Война (Слонимский, Тихонов) - страница 41

— Пожар, пожар, — шепчут в рядах, и солдаты смотрят на далекие зарева.

Они растут, ночь наливается темно-багровой мутью, уже видна дорога, она ведет к чугунному массиву леса. Где горит? Кто поджег? С какой стороны неприятель? Солдаты расспрашивают друг друга, расспрашивают офицеров. Зарева сдвигаются, окружают дорогу и густое месиво людей. Солдатам кажется, что пожары выдают их присутствие. Карцев видит сухое лицо Васильева, его внимательные, в напряжении сощуренные глаза и тихо спрашивает:

— Германцы, должно быть, подожгли, ваше высокоблагородие?

Капитан молча кивает головой и смотрит на зарево с другой стороны дороги, и Карцев, глядя на него, понимает.

Васильева тревожит, что пожары с двух сторон, — это похоже на планомерный поджог со зловещей целью.

Лес впереди так страшен, что колонна втягивается в его грозную темноту в полном смятении. Офицеры пытаются подравнять ряды, подбадривают солдат. Но роты так перепутаны, что много времени проходит, пока получается относительный порядок. Кто-то толкает Карцева, и Черницкий показывает ему головой: иди за мной. В темноте это легко сделать, нужно только замедлить шаг, и вот они оба идут рядом, вне своей роты.

— Один человек хочет тебя видеть, — смешливо говорит Черницкий. — Что, не узнаешь?

Карцев видит в темноте высокую фигуру и, скорее по догадке, чем узнавая человека, радостно спрашивает:

— Мазурин?

Широкая сильная рука сжимает его руку, и он слышит низкий, грудной смех Мазурина.

— Еще не убили? — шутливо говорит Мазурин. — Крепко же ты в землю врос — никак тебя не выдернешь.

Он спрашивает об обыденных делах, но голос у него такой родной, теплый, он с таким вниманием слушает ответы, что все его слова приобретают особое значение.
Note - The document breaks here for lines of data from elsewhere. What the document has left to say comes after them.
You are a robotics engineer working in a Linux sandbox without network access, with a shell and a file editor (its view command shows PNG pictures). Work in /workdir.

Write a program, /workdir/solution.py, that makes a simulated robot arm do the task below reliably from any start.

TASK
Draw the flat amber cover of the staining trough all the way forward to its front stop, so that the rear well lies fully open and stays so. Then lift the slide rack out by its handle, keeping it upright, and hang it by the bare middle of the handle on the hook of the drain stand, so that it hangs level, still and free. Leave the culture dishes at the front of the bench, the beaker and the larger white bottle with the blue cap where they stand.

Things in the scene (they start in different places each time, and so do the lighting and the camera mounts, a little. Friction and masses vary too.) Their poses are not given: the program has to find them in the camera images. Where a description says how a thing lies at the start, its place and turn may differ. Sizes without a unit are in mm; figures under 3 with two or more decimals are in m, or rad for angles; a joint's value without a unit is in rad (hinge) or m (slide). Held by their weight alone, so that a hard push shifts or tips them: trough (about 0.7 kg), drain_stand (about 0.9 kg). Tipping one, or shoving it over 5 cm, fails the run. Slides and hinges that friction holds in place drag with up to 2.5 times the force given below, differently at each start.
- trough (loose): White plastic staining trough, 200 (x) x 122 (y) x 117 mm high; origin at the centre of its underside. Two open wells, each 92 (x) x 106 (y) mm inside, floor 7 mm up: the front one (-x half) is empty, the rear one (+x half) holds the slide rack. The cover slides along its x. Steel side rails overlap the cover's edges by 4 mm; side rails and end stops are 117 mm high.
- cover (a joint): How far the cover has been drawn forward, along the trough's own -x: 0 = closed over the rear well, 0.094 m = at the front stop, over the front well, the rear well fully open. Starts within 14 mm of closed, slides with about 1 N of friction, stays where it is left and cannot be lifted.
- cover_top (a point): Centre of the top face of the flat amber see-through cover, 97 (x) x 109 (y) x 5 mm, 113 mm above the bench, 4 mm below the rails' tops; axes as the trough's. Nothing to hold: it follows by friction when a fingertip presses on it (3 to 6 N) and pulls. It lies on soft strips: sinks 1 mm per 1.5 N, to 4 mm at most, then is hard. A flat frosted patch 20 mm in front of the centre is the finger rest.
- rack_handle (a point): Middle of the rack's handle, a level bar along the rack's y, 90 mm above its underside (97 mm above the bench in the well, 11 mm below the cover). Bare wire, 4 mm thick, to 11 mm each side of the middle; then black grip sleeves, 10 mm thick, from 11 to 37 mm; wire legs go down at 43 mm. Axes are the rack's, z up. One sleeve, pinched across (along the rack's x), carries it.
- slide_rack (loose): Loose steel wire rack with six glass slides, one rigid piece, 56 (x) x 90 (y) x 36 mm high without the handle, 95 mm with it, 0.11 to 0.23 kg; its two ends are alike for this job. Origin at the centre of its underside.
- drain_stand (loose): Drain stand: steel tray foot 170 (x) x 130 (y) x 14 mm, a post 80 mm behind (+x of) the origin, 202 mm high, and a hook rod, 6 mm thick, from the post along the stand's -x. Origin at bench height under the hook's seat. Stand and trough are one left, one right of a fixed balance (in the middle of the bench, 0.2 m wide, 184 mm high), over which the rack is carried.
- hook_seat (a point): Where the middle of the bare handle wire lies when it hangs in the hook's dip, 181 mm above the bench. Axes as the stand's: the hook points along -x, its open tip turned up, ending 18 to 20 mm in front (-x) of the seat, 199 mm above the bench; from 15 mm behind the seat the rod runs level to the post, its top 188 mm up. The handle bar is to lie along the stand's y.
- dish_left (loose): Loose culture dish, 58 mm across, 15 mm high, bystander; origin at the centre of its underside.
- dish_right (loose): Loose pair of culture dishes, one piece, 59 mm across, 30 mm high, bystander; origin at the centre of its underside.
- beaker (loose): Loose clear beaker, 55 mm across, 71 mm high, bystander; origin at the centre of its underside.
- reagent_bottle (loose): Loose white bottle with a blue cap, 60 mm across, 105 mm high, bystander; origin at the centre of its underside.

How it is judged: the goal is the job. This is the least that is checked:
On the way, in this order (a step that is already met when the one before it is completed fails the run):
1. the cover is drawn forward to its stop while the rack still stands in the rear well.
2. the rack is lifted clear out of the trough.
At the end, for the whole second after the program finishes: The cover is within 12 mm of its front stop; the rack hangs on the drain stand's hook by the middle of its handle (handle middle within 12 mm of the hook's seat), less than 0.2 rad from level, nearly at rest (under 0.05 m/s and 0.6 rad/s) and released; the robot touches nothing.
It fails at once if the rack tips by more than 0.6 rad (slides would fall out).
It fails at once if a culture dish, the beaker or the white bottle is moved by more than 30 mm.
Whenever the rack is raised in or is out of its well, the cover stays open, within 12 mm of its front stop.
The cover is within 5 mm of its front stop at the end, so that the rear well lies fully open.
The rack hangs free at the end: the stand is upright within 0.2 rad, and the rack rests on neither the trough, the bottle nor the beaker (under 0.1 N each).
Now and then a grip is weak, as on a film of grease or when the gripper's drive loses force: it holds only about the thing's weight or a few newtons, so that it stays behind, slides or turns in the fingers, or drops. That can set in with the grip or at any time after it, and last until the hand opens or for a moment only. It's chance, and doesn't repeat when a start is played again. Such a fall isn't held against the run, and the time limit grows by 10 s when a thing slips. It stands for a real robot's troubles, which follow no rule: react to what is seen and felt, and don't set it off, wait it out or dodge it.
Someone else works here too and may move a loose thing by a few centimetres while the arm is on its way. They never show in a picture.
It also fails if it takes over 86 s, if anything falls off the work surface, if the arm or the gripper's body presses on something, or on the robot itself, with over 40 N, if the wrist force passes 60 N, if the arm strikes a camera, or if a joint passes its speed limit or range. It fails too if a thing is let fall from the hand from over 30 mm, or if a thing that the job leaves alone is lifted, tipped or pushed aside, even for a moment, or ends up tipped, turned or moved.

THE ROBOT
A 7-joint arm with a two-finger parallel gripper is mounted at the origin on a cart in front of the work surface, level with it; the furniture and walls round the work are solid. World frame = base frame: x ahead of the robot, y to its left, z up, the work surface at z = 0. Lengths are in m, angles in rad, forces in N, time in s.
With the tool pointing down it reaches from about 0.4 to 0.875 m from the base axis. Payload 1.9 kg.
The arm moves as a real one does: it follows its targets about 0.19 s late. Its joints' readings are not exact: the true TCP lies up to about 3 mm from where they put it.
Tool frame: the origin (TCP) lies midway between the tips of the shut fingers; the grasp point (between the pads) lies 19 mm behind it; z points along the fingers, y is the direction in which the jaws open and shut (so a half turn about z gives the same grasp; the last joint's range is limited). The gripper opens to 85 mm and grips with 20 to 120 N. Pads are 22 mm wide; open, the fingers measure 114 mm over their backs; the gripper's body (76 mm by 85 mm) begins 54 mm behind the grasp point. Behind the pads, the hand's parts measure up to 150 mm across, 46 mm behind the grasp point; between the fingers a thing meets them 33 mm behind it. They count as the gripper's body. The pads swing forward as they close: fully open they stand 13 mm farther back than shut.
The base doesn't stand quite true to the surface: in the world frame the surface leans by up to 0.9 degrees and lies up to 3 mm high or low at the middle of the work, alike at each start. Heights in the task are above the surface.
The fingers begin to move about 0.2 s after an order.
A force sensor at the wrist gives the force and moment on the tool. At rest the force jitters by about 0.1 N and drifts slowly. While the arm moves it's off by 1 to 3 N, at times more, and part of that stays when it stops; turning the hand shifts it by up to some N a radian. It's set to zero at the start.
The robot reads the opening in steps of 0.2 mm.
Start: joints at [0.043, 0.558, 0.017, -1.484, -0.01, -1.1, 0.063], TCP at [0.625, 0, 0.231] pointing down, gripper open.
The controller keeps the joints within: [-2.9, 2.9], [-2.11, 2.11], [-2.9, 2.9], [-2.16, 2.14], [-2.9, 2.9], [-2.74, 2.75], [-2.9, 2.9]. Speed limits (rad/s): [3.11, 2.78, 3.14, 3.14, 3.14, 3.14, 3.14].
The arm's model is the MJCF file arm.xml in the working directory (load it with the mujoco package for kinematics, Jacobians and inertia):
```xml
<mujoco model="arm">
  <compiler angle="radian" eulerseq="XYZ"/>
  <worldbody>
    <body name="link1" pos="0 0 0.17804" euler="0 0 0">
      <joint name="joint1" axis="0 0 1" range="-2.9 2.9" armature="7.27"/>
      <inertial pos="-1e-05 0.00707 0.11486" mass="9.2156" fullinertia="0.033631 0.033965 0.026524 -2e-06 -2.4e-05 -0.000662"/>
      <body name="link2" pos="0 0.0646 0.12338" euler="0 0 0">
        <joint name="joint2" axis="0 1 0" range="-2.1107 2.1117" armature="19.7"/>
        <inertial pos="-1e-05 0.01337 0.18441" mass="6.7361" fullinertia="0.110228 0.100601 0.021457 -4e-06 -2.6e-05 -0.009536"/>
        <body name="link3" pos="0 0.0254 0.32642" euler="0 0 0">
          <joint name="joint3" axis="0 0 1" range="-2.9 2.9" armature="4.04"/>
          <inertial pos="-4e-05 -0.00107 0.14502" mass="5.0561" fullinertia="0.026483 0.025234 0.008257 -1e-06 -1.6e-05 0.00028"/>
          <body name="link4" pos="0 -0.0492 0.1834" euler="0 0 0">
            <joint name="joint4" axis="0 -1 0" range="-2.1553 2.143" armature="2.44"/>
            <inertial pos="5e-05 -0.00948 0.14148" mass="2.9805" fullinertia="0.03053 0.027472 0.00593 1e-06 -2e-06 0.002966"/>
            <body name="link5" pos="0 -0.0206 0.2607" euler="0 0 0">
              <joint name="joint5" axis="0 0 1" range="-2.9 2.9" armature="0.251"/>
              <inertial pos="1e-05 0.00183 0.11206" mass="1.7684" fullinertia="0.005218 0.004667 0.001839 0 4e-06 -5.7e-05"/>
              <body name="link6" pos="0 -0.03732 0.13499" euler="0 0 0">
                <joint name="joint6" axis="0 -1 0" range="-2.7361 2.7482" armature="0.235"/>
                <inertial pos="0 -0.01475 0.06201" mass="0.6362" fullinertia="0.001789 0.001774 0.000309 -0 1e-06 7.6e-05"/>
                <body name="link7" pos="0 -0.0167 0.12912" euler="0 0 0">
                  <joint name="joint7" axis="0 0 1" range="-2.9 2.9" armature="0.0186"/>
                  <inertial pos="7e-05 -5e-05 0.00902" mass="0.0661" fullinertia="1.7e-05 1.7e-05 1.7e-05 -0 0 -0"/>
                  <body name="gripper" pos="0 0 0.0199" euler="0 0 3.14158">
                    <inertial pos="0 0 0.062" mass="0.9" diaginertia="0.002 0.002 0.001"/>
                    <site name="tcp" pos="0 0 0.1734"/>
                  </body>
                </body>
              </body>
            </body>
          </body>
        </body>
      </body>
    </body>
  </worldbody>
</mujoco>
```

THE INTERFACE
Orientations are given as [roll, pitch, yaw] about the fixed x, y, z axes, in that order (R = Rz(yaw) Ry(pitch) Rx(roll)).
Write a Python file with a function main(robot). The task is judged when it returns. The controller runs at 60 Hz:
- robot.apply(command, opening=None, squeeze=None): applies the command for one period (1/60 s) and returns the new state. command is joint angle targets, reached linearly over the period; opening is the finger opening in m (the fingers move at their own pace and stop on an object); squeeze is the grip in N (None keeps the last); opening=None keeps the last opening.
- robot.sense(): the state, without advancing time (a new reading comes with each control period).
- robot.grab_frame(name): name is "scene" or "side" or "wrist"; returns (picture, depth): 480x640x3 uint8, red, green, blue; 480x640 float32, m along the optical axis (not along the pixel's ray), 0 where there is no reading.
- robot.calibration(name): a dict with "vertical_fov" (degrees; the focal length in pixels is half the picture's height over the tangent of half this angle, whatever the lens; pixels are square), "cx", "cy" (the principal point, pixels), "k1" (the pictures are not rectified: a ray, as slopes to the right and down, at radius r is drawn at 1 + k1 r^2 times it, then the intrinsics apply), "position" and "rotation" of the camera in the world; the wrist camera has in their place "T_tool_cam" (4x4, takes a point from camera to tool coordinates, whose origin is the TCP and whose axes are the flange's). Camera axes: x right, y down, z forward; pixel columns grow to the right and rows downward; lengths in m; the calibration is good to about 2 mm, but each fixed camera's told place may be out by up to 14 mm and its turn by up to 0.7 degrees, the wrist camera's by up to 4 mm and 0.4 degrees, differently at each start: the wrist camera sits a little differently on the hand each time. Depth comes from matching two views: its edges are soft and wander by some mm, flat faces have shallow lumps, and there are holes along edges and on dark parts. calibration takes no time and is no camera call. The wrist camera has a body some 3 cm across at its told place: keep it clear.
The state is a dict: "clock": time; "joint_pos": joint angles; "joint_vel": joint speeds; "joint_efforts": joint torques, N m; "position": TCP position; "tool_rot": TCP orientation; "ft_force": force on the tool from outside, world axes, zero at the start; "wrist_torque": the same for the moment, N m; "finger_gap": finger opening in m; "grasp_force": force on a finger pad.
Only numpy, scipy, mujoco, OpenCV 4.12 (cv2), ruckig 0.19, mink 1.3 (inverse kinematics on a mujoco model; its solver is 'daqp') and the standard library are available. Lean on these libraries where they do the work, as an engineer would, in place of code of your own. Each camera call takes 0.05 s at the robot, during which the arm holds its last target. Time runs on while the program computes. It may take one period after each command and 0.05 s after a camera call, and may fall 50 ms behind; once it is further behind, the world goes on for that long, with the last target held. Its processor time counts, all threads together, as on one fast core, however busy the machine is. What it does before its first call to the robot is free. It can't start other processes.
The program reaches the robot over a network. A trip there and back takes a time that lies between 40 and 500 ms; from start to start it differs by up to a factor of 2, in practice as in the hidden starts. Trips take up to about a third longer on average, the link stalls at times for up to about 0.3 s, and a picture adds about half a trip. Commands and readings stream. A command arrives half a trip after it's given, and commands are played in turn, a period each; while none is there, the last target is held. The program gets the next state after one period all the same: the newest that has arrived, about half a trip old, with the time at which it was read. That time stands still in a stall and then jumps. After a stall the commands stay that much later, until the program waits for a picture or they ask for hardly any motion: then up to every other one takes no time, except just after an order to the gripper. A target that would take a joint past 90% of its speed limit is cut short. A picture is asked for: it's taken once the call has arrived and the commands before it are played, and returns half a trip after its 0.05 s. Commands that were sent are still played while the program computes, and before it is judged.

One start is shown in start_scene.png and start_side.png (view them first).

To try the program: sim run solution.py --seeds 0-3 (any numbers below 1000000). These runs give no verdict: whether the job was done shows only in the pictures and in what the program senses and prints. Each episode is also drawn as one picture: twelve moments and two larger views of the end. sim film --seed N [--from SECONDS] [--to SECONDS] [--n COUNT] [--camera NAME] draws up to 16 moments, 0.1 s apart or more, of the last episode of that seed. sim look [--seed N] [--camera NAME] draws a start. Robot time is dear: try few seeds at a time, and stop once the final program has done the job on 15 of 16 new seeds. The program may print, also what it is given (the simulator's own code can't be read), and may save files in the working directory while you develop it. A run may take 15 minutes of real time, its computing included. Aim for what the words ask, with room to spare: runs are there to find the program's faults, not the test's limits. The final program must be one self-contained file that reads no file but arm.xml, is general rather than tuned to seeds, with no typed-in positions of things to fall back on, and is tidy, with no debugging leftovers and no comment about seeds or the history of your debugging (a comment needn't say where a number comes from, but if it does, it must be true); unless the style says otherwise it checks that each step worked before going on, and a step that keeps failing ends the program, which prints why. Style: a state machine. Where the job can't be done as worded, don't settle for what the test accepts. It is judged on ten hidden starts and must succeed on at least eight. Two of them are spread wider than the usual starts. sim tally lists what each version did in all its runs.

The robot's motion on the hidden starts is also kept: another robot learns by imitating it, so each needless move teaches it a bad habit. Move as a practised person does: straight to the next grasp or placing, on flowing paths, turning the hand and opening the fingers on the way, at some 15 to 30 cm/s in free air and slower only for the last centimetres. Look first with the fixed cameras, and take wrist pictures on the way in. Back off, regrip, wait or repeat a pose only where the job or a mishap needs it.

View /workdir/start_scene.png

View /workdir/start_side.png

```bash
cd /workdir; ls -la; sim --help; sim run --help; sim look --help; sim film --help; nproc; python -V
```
По-прежнему он ровен и спокоен. По-прежнему исходит от него обаяние сильного, крепко знающего, что ему надо делать, человека. Он слушает, потом рассказывает о себе, о последних боях, о товарищах по роте.

— Орлинского не видел? — И, задавая вопрос, Карцев вспоминает, что уже несколько дней не слыхал об Орлинском.

— Вчера говорил с ним, — отвечает Мазурин, — он был легко ранен, но остался в строю. Даже в полковой околоток на перевязку не пошел.

— Это его штучки, — с пренебрежением говорит Черницкий. — Орлинский хочет доказать, что евреи не трусы. Кому он, дурак, докажет? Сволочь все равно не поверит, хотя возьми он самого Вильгельма в плен, а настоящим людям нечего доказывать. Они не думают о таких пустяках. Жалко, что Орлинский не спас Вернера. А то некому звать его жидовской мордой.

Хотя Вернер считался павшим в бою, весь полк знал, что командир третьей роты убит своими солдатами. Знали, что негласно велось следствие и поручик Журавлев с фельдфебелем следят за солдатами и подслушивают их разговоры. Из сорока кадровых солдат подозреваются семь-восемь человек, и среди них Орлинский. Фельдфебель прямо указывал, что их высокоблагородие — покойник — так сильно донимал жидка, что не иначе, как тот, ожесточившись, застрелил его.